Negara sebagai organisasi kekuasaan pastinya mempunyai hukum. Hukum yang berlaku dalam negara yaitu hukum kepemeritahan atau hukum positif, tapi dalam sebuah masyarakat yang berbudaya dan beragama hukum terbagi tiga bagian; pertama hukum adat, kedua hukum agama, ketiga hukum positif.
Mayoritas masyarakat Indonesia adalah masyarakat berbudaya dan beragama seharusnya bagaimana negara bisa melindungi ketiga hukum itu sehingga tidak terjadi disintegritas bangsa.
Masuk ke dalam ranah yang sensitif dan selalu seksi untuk dibicarakan meskipun itu hal yang sering didialogkan namun susah diaplikasikan, yaitu simbiotik Negara dan Agama di Indonesia yang belum selesai.

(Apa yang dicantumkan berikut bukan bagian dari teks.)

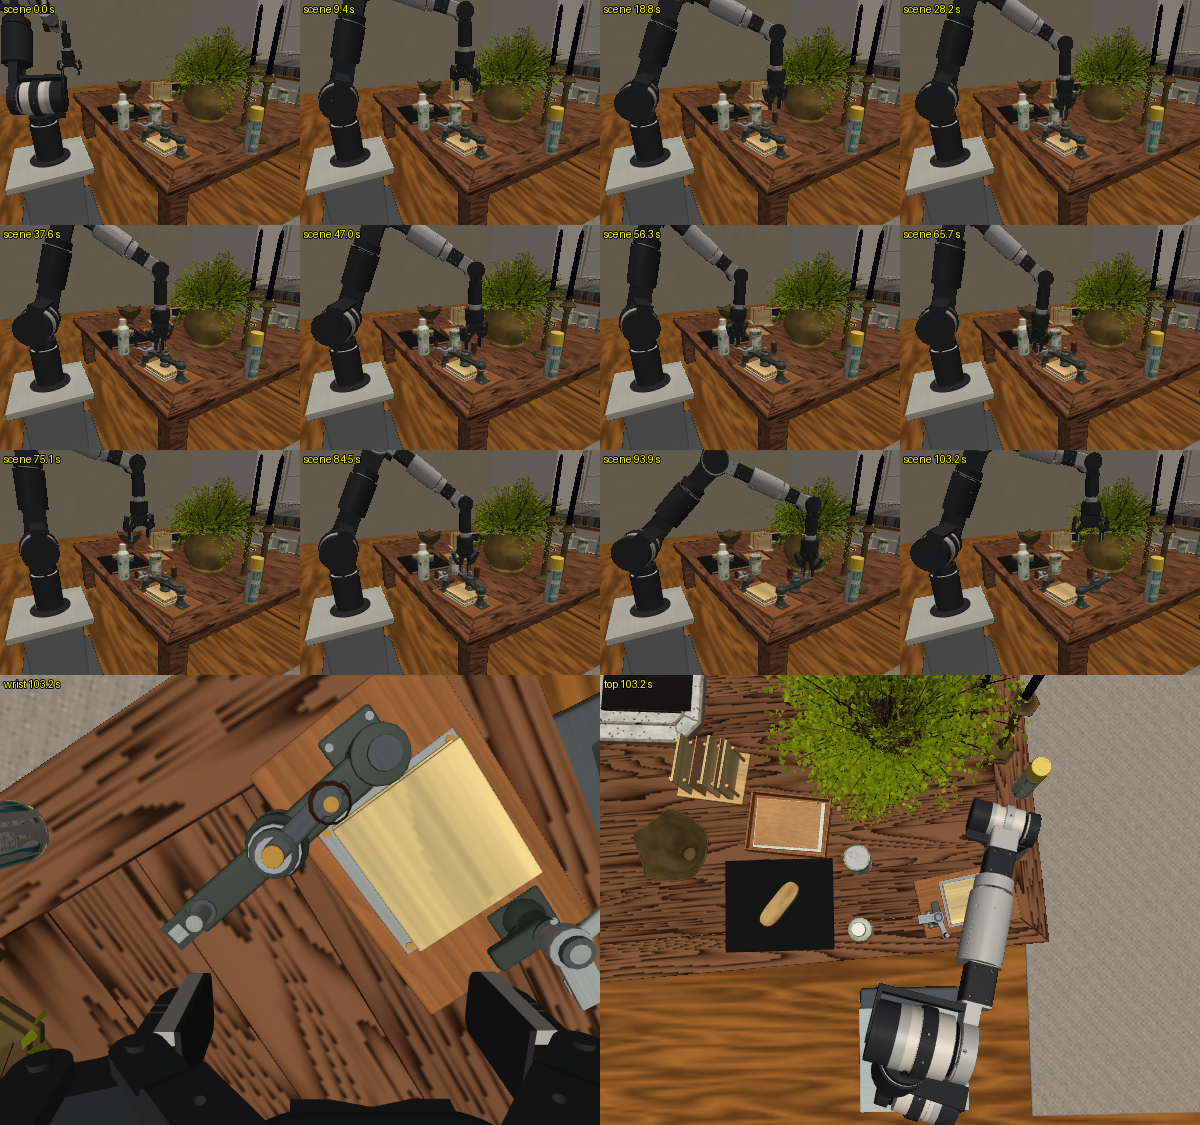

Agama adalah sebuah pedoman setiap manusia dalam menjalani hidupnya, isu yang penulis ambil adalah isu agama Islam di Indonesia.
Islam sebagai agama mayoritas masih dalam perdebatan yang intensif dalam memahami Din dan Daulah. Karena memang Islam pada dasarnya mengatur semua aspek kehidupan. Maka tak heran di Indonesia sendiri banyak dari kalangan Islam yang mempunyai gerakan-gerakan sparatis dan berbahaya bagi kedaulatan NKRI.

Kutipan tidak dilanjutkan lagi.